In a Google News search, as of this writing, I could only find two reviews of Live at Orangefield.
And that’s a pity, because Live at Orangefield is an essential Morrison work. While Morrison has a reputation as an aloof and ornery fellow–which is either not true or it is possibly an exaggeration pushed by those self-worshipping rock critics–he offers some charm here.
In a mostly spoken-word piece on this album, “On Hyndford Street,” Morrison calls out to the crowd, “If any of the guys from ‘the street’ are here, give me a shout if you remember this one.”
Playing ’round Mrs. Kelly’s lamp Going out to Holywood on the bus And walking from the end of the lines to the seaside Stopping at Fusco’s for ice cream [loud cheers follow] In the days before rock ‘n’ roll.
I looked it up–I don’t know if the establishment I found online is the same Fusco’s that Morrison and his pals used to patronize, but there is a Fusco’s in Belfast.
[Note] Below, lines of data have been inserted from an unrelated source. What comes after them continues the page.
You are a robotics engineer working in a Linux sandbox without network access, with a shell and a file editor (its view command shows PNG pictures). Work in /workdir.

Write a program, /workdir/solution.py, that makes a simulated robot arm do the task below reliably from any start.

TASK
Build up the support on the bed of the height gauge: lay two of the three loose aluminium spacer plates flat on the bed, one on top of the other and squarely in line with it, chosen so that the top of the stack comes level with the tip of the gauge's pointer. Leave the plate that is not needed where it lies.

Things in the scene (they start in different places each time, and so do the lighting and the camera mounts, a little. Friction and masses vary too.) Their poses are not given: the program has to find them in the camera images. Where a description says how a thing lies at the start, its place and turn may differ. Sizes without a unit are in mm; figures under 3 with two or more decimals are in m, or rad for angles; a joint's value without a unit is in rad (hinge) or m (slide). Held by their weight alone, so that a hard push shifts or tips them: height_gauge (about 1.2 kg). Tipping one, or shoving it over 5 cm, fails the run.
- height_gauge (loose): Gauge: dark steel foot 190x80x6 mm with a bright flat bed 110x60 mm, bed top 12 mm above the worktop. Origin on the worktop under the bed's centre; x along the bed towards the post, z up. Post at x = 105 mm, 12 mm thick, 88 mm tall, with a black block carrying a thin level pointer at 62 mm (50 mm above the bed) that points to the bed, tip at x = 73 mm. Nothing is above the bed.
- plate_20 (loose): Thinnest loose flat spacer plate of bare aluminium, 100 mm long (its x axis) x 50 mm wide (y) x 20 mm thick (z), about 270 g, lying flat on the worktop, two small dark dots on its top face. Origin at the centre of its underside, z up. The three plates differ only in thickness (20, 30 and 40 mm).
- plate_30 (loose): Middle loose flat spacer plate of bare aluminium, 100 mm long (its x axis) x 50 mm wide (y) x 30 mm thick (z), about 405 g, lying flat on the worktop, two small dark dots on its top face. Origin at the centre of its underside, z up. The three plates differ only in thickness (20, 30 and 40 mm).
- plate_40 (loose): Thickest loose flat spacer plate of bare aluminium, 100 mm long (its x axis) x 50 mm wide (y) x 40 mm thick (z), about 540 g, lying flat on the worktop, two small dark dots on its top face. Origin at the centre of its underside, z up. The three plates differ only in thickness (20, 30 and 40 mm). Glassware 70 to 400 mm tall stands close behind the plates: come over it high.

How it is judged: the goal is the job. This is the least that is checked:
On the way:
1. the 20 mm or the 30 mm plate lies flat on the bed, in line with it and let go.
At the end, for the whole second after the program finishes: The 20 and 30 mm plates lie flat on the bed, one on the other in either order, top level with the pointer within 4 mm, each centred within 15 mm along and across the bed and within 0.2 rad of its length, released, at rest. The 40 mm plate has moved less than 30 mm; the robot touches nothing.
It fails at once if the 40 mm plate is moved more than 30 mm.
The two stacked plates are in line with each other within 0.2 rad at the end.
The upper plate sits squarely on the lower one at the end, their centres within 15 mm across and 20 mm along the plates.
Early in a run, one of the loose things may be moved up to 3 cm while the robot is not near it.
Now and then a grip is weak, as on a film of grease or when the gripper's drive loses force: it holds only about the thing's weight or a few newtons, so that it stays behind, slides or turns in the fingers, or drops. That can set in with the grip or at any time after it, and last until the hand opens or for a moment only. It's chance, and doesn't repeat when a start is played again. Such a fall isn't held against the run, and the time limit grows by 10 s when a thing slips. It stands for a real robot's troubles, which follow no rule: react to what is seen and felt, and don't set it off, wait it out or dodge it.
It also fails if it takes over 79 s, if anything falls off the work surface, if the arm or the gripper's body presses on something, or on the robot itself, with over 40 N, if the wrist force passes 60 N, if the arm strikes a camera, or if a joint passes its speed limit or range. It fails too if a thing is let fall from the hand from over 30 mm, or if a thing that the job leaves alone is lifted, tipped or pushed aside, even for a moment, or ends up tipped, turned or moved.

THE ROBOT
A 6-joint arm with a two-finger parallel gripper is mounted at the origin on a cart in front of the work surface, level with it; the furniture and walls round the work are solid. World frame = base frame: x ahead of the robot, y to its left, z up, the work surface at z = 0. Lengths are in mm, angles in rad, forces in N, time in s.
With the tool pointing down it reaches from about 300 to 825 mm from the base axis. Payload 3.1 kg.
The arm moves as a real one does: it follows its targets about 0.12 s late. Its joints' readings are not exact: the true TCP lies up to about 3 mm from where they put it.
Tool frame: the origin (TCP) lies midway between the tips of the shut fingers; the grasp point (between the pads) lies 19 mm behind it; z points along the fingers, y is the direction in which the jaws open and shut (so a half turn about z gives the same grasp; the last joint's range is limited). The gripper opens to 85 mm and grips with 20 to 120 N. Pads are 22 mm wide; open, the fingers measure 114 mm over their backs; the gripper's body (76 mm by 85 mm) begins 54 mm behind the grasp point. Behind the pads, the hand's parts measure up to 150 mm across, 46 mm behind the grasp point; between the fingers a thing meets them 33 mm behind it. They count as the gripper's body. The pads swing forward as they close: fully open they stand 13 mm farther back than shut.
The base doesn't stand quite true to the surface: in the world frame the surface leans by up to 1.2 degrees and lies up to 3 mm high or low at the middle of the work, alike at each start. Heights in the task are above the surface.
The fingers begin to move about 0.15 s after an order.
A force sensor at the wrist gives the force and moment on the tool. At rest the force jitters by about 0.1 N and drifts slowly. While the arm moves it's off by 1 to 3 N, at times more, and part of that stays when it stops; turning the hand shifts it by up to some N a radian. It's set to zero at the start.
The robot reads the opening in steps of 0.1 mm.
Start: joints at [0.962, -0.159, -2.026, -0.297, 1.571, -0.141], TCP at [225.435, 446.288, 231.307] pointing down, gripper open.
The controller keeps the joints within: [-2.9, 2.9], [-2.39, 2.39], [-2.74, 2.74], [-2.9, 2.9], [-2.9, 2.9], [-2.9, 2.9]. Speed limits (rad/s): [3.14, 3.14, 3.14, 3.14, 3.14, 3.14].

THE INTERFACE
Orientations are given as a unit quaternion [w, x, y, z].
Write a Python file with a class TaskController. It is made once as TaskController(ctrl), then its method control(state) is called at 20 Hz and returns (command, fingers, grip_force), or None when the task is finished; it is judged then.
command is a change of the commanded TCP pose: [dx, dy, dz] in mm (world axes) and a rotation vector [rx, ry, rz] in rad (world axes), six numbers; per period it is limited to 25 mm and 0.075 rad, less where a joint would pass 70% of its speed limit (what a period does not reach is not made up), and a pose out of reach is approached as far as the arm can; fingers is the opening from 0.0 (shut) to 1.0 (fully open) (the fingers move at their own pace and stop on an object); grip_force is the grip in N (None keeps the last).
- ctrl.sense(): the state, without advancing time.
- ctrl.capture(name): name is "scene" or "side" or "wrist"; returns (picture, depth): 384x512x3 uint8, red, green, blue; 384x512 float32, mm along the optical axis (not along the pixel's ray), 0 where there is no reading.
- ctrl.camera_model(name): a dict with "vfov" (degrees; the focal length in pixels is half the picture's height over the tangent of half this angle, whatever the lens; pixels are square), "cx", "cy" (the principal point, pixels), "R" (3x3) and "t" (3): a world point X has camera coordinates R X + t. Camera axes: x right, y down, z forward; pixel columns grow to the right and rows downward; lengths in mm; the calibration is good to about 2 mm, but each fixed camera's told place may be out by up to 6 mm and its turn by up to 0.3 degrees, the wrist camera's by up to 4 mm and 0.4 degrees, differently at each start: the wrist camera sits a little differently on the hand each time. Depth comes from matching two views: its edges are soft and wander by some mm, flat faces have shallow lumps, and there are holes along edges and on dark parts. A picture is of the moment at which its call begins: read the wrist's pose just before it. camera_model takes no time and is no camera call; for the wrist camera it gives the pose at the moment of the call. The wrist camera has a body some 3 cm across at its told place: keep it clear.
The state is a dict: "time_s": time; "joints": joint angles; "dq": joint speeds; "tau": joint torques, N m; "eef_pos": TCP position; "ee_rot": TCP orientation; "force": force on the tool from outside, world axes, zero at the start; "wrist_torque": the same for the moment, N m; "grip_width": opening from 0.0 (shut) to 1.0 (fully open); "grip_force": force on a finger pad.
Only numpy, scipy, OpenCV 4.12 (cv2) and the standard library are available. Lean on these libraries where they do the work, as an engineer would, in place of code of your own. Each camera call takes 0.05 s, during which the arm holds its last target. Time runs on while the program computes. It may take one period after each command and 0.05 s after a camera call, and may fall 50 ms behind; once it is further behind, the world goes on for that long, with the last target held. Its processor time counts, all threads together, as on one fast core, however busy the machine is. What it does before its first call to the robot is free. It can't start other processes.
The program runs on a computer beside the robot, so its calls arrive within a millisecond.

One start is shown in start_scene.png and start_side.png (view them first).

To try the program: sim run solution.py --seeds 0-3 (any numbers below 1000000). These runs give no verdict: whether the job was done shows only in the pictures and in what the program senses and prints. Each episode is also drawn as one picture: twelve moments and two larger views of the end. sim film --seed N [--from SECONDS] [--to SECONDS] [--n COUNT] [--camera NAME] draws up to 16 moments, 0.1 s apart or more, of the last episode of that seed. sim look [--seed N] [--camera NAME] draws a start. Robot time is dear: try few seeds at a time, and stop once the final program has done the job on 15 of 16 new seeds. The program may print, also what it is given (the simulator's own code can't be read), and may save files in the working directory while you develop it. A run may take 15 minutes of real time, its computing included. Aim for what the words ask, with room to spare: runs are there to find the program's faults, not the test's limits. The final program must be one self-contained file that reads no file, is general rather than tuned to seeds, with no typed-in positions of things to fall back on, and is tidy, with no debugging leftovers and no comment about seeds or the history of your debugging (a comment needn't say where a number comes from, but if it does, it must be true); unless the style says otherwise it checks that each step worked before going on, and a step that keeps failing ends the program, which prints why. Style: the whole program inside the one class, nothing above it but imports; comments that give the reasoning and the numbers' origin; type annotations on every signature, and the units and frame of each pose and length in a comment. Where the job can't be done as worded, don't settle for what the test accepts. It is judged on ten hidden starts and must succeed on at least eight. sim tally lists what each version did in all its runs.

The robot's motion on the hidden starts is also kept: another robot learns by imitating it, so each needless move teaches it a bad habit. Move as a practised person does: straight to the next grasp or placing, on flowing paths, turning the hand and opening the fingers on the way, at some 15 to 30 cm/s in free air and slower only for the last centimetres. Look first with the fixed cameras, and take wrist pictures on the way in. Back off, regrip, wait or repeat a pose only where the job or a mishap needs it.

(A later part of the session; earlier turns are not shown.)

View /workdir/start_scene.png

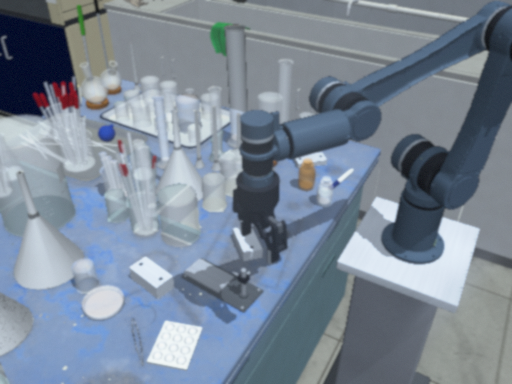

Van the Man was born on August 31, 1945 at 145 Hyndford Street. And particularly with “On Hyndford Street,” which as originally released on the Hymns to the Silence double album, but also on other tracks here, listeners get the feeling that they are participating in a walking tour of Belfast–with Morrison as a tour guide.
I’ve only seen Morrison once in concert–he was fantastic. Morrison has a reputation for not playing many of his hits from the overexposed “classic rock” era. But Van is a performer, not a fossil, and if he had fossilized his career, then he’d be on the stale casino circuit along with Lynard Skynard, which carries on even though that band has no original members left on its roster. But they play the hits, as do the Van Morrison tribute bands.
But there are some of those Van hits on Live at Orangefield. The album opens with the instrumental “Celtic Excavation,” and then segues to “Into the Mystic.” Belfast of course is a seaport. I don’t know if this stanza is about Belfast, but it could be.
And when that foghorn blows I will be coming home And when the foghorn blows I want to hear it I don’t have to fear it.
Another hit, albeit a minor one, “Cleaning Windows,” follows. Morrison’s job before becoming a full-time musician was toiling as a window washer in Belfast. Then comes “Orangefield” and “Moondance.”
Other Belfast-related songs include “Got to Go Back” and “Northern Muse (Solid Ground).”
Another highlight here is “That’s Life,” the Frank Sinatra song, which Morrison recorded with Georgie Fame in 1995. Lyrically it’s an important addition to the set list, and musically too. In the 2000s and the following decade, much of Van the Man’s output had a jazzy and swing feel. New age jazz is a genre Morrison worked with in the 1980s; several of the songs I mentioned earlier utilize that sound.
Live at Orangefield is an essential collection for the Morrison fan, and it’s a good place to start, particularly if you enjoy jazz-flavored popular music, if you want to learn more about this fantastic musician.
And if you live in Belfast–then, man, what are you waiting for?
One more thing: Smart people listen to Van Morrison.